From 1946, various escapades (Bourgogne, Tuscany, Provence, Flanders, the Sahara, Lapland, Anatolia) got him started on the path of the voyager. Nevertheless, he enrolled at the University of Geneva in the faculty of Letters and Law, indulged an interest in Sanskrit and medieval history, and thought about pursuing a doctorate (which he did not in the end take up) doing a comparative study of Manon Lescaut and Moll Flanders.
His travels all over the world incited him to recount his experiences and adventures, the most famous works being L'Usage du monde and Le Poisson-scorpion. His work is marked by a commitment to report what he sees and feels, shorn of any pretence of omniscience, leading often to an intimacy bordering on the mystical. His journey from Geneva to Japan was in many ways prescient of the great eastward wave of hippies that occurred in the sixties and seventies - slow, meandering progress in a small, iconic car, carefully guarded idiosyncrasy, a rite of passage. Yet, it differs in that the travelogues this journey inspired contain deep reflections on man's intimate nature, written in a style very much aware and appreciative of the traditions and possibilities of the language he uses. (He wrote mainly in French, though he does mention writing a series of travel articles in English for a local journal during his stay in Ceylon.)

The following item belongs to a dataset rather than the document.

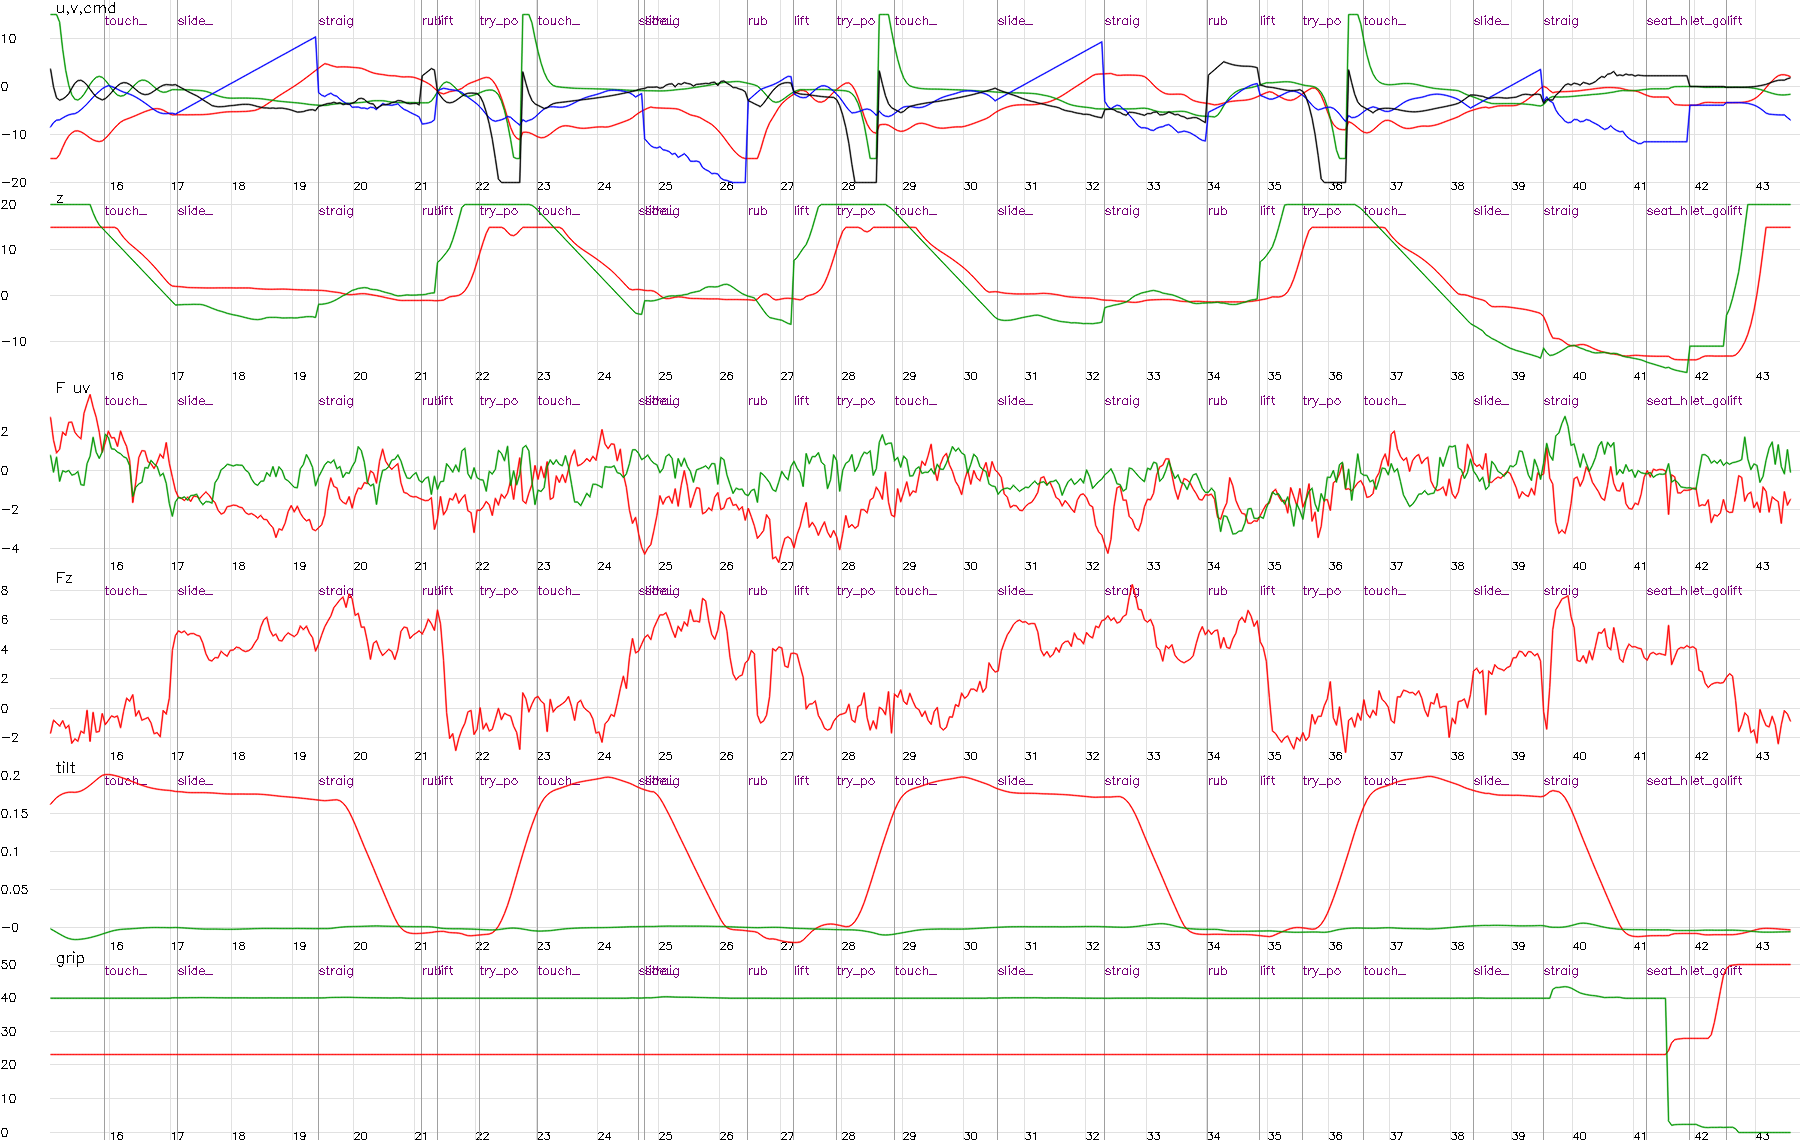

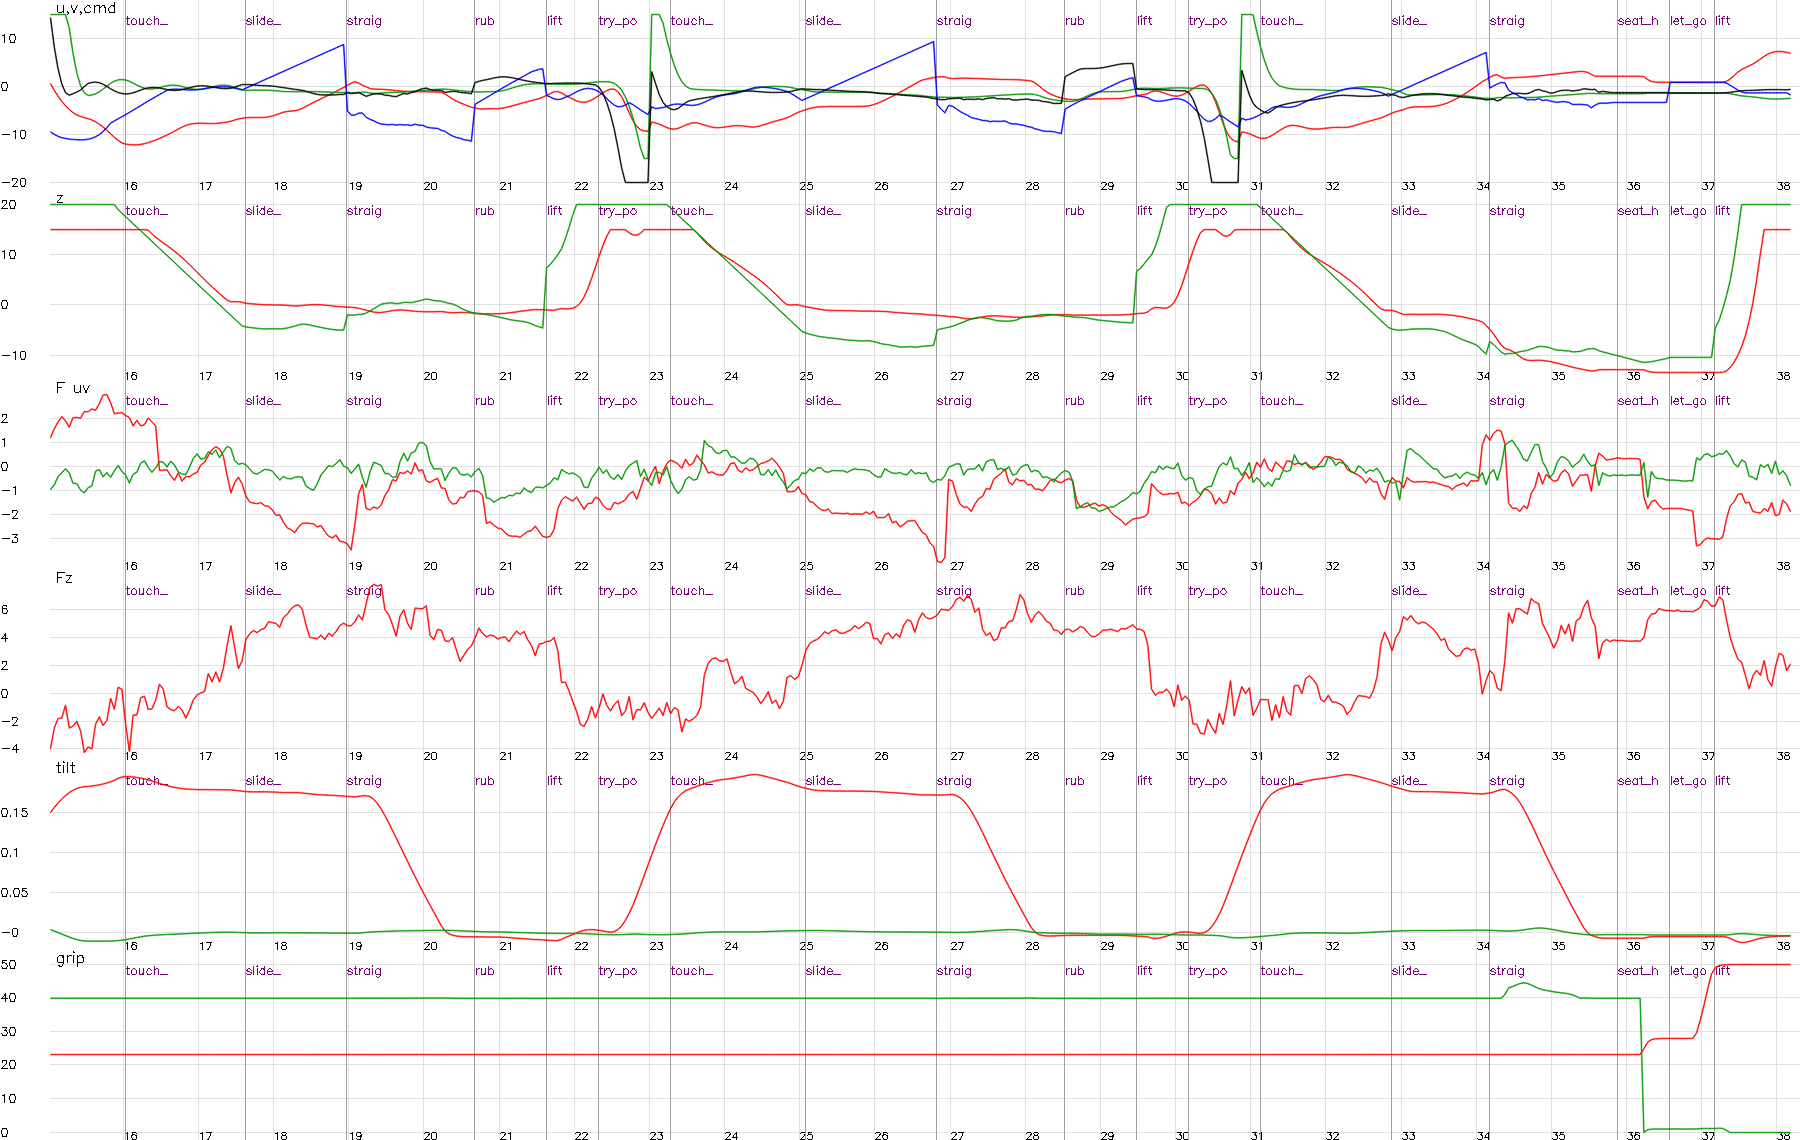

"To reach the heart of this man, one must return to the slim volume that contains all his poems," wrote Bertial Galand, Bouvier's editor. The work in question is Le dehors et le dedans, a collection of texts written for the most part on the road and published for the first time in 1982. This is the only book of poetry by Bouvier, who nevertheless said in an interview, "Poetry is more necessary to me than prose because it is extremely direct, brutal - full-contact!"
At the end of the 1950s, the World Health Organisation asked him to find images on the eye and its diseases. Thus Bouvier discovered, "through the chances of life", his profession of "image searcher," which perhaps appealed to him because "images, like music, speak a universal language," as suggested by Pierre Starobinski in his preface to Le Corps, miroir du Monde - voyage dans le musée imaginaire de Nicolas Bouvier. Another posthumous work, Entre errance et éternité, offers a poetic look at the mountains of the world. The iconographer commented on some of his finds in a series of articles for Le Temps stratégique, collected together as Histoires d'une image.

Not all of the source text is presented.